Editor’s note: This article was updated to reflect that the city isn’t actively considering bringing back curbside recycling but is instead updating the ordinance language to be consistent with current policy of encouraging and directing businesses and residents to voluntarily separate recyclable materials from trash.
By Randi B. Hagi, assistant editor
The Harrisonburg City Council is updating its ordinance to direct businesses and residents to separate recyclable materials — such as cardboard, cans and certain plastics — from their trash.
The city has left open the option of curbside recycling since discontinuing it in 2015 but has no plans to resume that service anytime soon.

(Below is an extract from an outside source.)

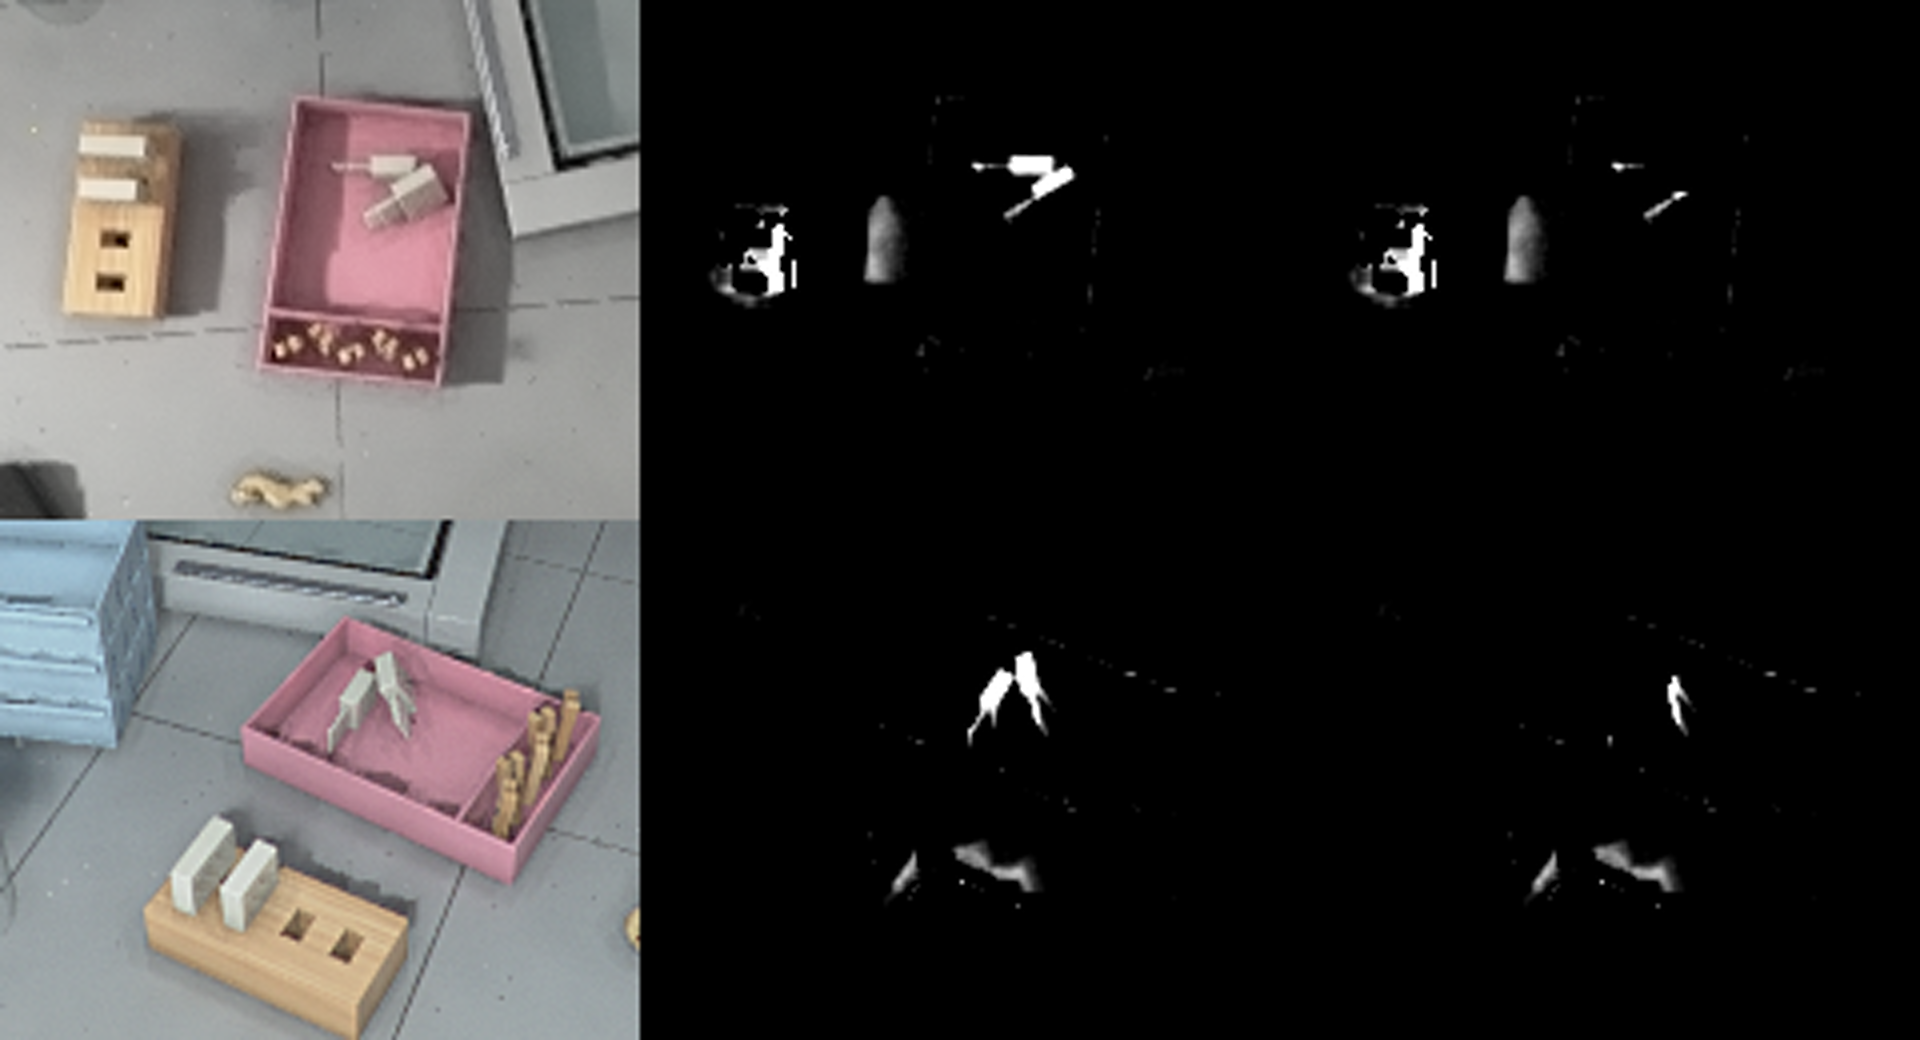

City staff are currently updating Harrisonburg’s solid waste management plan, which was adopted in 1991 and sets out recycling and landfill goals for the next 20 years. Among the new goals drafted by staff is to require city businesses and residents to separate recyclable items from trash once more.
Harrisonburg residents have been tossed from one waste and recycling system to another several times over the last few years. In 2015, the city scrapped the curbside recycling program in favor of a single stream trash and recycling setup. But that ended abruptly in March 2018 with the closing of Van Der Linde, the Troy, Virginia, company contracted to sort through all of Harrisonburg’s single stream waste.
The city then set up a collection center on Beery Road for residents to voluntarily bring their recyclables. Mobile recycling units stationed at different parts of the city soon followed. But recycling supporters expressed frustration again in 2019, when changes in the global market ended Harrisonburg’s collection of No. 3 through No. 7 plastics.
Tom Hartman, director of public works, asked the city council to hold a public hearing, which is legally required, on the plan at the next meeting March 23.
The council also unanimously approved a few additions to the city’s waste management and collection fees having to do with the new toter trash cart program, which is set to begin early next month. The residential garbage collection fee will remain $24 per month, but for those who need a second toter bin, it will cost an additional $10 per month.
Mayor Deanna Reed and Council member Chris Jones expressed concerns about senior citizens being properly informed about the new program.
“Sometimes in the most vulnerable neighborhoods, the message is just not getting there,” Reed said.
Also in the meeting:
- Council member Chris Jones recognized the passing of educator and author Doris Harper Allen, who died last week. “We all know and love her and appreciate all the things she did, from just loving on individuals in her neighborhood, but also in the greater community,” he said. “She was a tremendous woman,” said Reed, who is Allen’s niece.
- The council unanimously agreed to allow the Harrisonburg Redevelopment and Housing Authority to issue a bond to an affordable housing developer in Chesterfield County. City Attorney Chris Brown said the authority will not actually loan out the $19 million for the project – a bank does that. The authority will act as a pass-through entity, which then allows it to collect $40,000 in fees. Director Michael Wong said the authority will use that money on initiatives combating homelessness.
- Council member George Hirschmann recognized the efforts of local resident Bucky Berry, whose latest food drive at Bridgewater Foods has already filled two school buses with non-perishable items for the Salvation Army. “I admire the man and how much time he puts in to help out this area,” he said.